Q. Since it’s a bus trip, you’re not flying and going through all the logistical issues. If I remember right, you were one of the last games to call it off. Was it in part because of the bus?
COACH FERENTZ: I can’t remember the dynamics behind it but I think it was a Thursday when the decision was made. We were talking about that last Friday. I think it was Thursday morning, afternoon, when they made the final decision. But again, things like that just are so much bigger than what we’re doing here.

So you know, it’s just a perfectly logical decision. I can’t remember why it took that long to get there but it was the right decision certainly.

Q. When you talked about your longevity as coach, you said you had to have your wife’s blessing and family blessing. What’s the reaction in your camp about this extension, and can you see yourself coaching past 70 since there’s no cap?
COACH FERENTZ: Honestly I’m not sure anybody even knew that this was (signed) over in my family (before) it got announced today. My wife knew. I share most things with her, not all but most.
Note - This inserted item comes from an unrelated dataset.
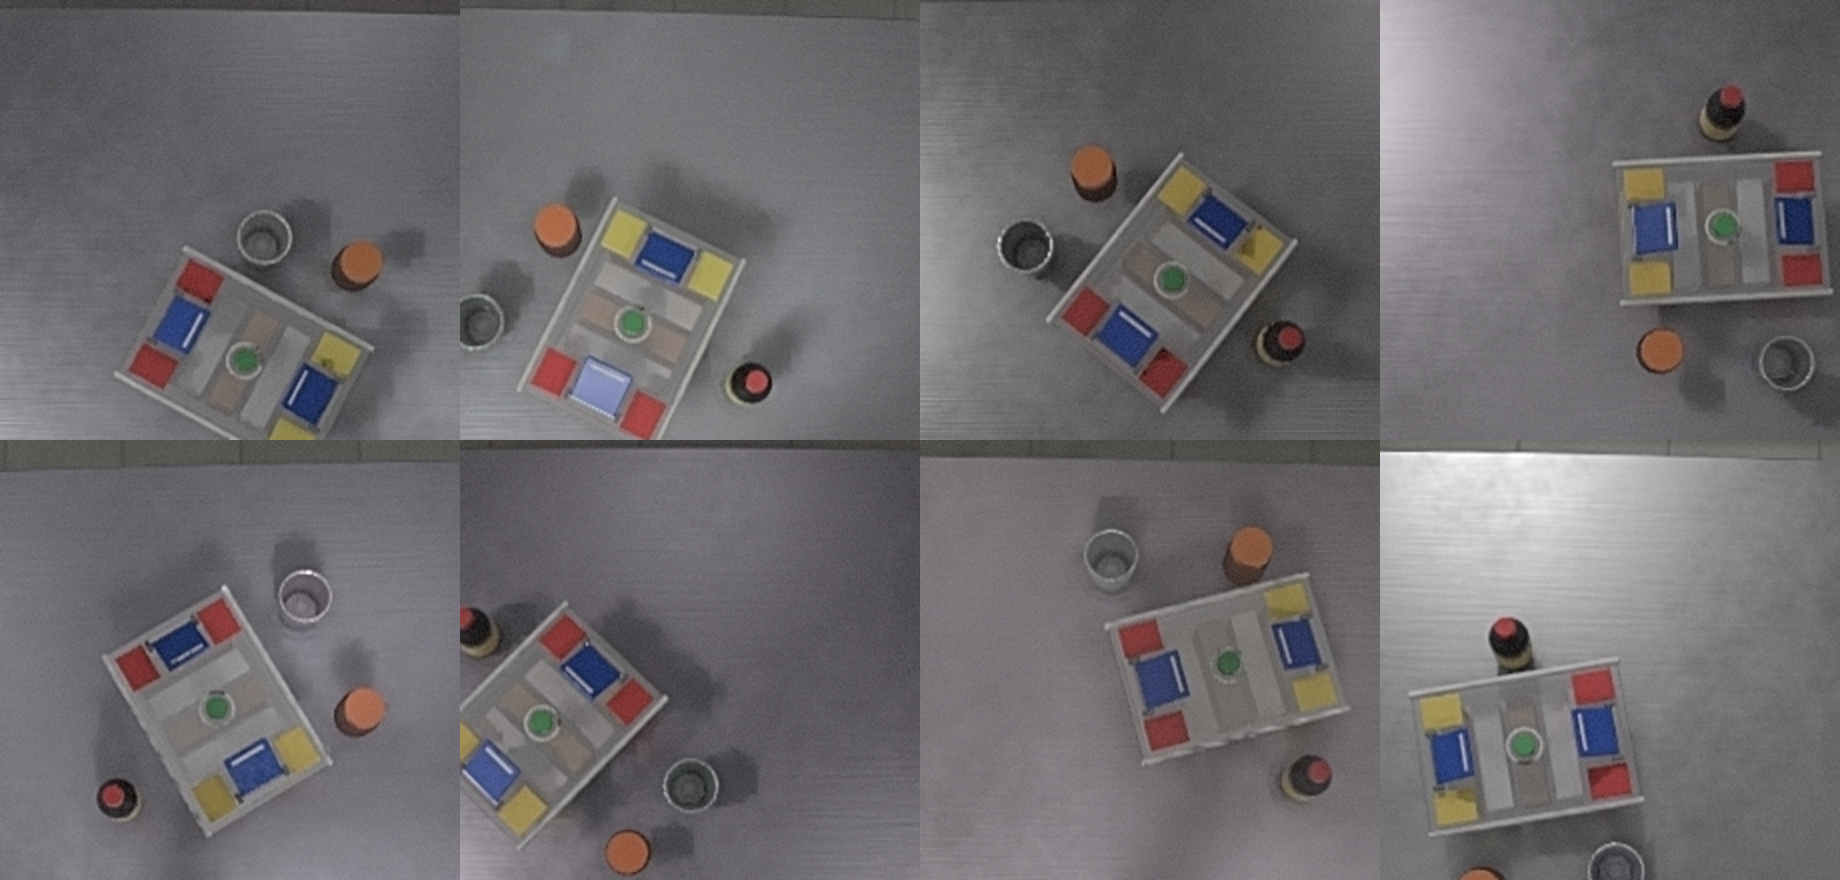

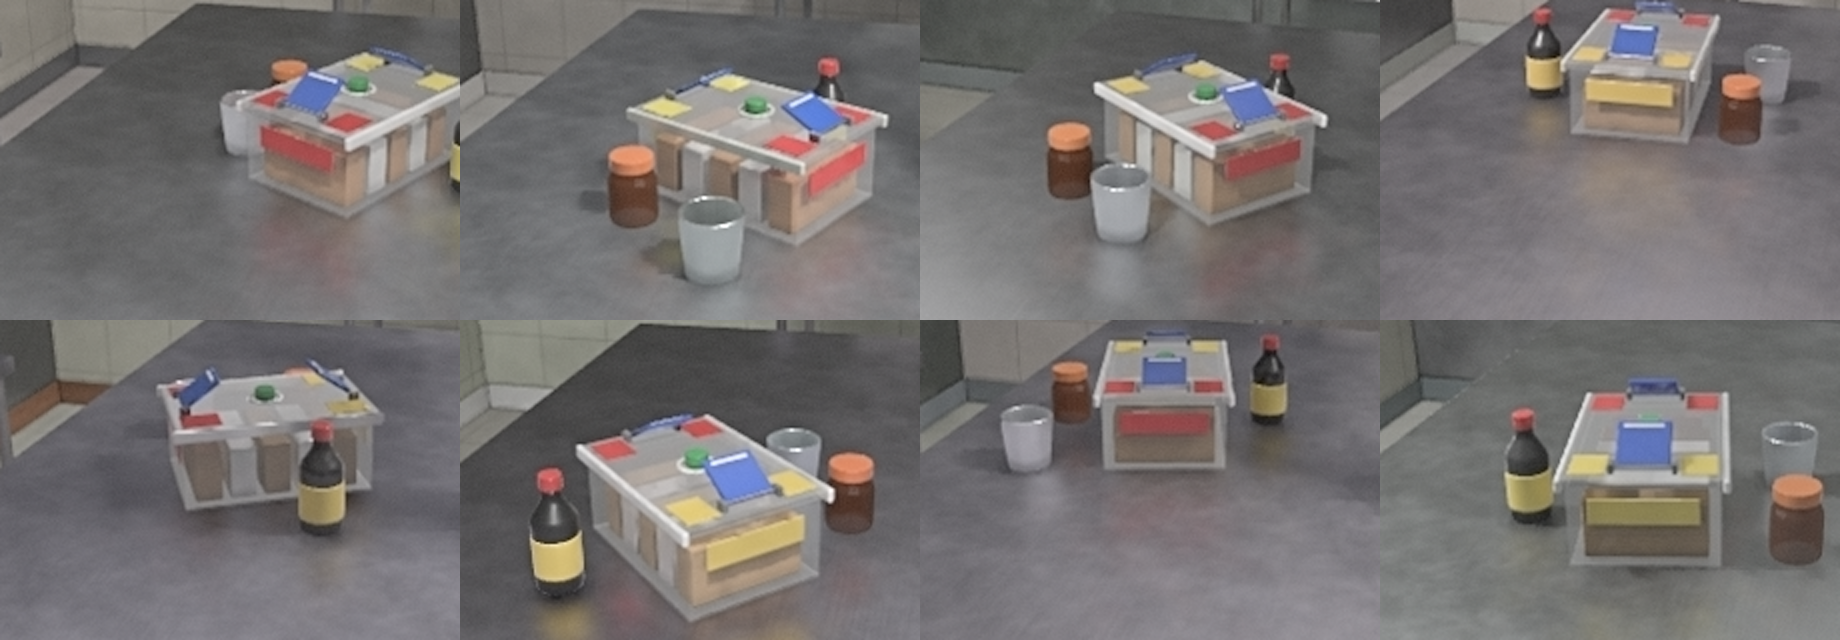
We’ll just take it year by year. I’ve never felt better physically or mentally. That’s a big part of it. Just kind of keep pushing forward. But yeah, most of all, what’s good about it is having a chance to play in a game like this, a series like this.

This is the time of year, quite frankly — cut the machine off so my wife doesn’t hear this. But this is the time of year we all love, because it’s 13 weeks where you’re just kind of right down the tracks, and every week is a unique challenge and that’s really the fun of it. So we are kind of finally in our game week routine. Last week took forever to get to kickoff, and now things are really flying by.

There’s no way to describe it. It’s a really unique thing and I just feel really privileged and honored to be able to do it in such a great place with so many great people.